The blackout problem
MLB.tv is the streaming subscription that lets you watch every Major League Baseball game except the ones involving your home team. The team you most want to watch is the team you cannot stream live. Subscribers in New York cannot stream Yankees and Mets home games. Subscribers in Atlanta cannot stream Braves games. The blackout zones cover wide regions, often spanning multiple states.

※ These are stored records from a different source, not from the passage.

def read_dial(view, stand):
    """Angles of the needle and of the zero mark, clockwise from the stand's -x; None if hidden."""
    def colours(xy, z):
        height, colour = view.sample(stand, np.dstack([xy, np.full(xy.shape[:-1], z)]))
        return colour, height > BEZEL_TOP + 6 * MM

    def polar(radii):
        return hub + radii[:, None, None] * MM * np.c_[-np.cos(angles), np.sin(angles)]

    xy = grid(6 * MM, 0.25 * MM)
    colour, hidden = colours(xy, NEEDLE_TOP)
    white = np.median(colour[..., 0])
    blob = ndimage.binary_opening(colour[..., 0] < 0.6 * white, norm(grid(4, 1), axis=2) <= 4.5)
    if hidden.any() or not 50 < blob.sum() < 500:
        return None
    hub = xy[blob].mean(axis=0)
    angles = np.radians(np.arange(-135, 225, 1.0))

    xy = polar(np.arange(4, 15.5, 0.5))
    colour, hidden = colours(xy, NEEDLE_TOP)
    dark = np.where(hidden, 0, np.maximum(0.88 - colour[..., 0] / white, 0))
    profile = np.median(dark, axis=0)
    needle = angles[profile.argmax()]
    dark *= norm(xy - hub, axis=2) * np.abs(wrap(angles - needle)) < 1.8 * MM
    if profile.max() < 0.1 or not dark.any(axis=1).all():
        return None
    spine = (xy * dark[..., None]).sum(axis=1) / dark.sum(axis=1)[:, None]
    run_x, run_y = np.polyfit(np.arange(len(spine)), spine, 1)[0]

The cause is licensing. MLB sells regional broadcast rights to regional sports networks (YES Network, Bally Sports, NBC Sports), and those RSN deals require MLB.tv to block out-of-market streaming for in-region subscribers. Subscribers pay $150+ per year for the service, and discover that the team they grew up watching is the one team they cannot watch live.
How a VPN fixes it
MLB.tv determines blackouts by IP geolocation. A VPN exit in a region outside the blackout zone for the team you want to watch lifts the restriction. The pattern: if you are in New York and want to stream a Yankees home game, connect to a VPN exit somewhere outside the Yankees blackout zone (most of the US except the Northeast). The game then streams normally.
MLB.tv does not aggressively detect VPN traffic the way streaming services like Netflix do. The detection is mostly geolocation-based; smaller VPN providers tend to work better than the large ones because their IPs are less-flagged.
The Fexyn limitation, honestly
Fexyn currently operates one US server (Ashburn, Virginia). That is enough to bypass blackouts for many teams (the Yankees, Mets, Phillies, and Nationals do not have Virginia in their blackout zones). It is not enough for teams whose blackout zones include Virginia, or for users who want to choose between multiple regional exits.
If your primary VPN use case is MLB.tv blackout bypass, providers with more US regional exits (PrivateInternetAccess, ExpressVPN) may serve this specific case better. If MLB.tv is one of several use cases including censorship bypass or international travel, Fexyn covers more of the breadth.
Setup
- Sign up at fexyn.com/pricing. 7-day free trial.
- Install from fexyn.com/download.
- Connect to Ashburn (our US server). Use Bolt for the lowest latency.
- Open MLB.tv and start the live stream. If the blackout message still appears, try disconnecting and reconnecting.
Frequently asked
Why does MLB.tv blackout my home team?
MLB.tv subscribers cannot watch live games involving their home team because the games are reserved for regional sports networks (RSNs). The blackout zones are based on your IP geolocation and the team you are watching. The Yankees and Mets, for example, are blacked out in much of the US Northeast even when subscribers are not in New York. MLB sells regional broadcast rights to RSNs and protects those rights by blocking out-of-market subscribers from streaming live local games. The system is widely considered the worst feature of MLB.tv.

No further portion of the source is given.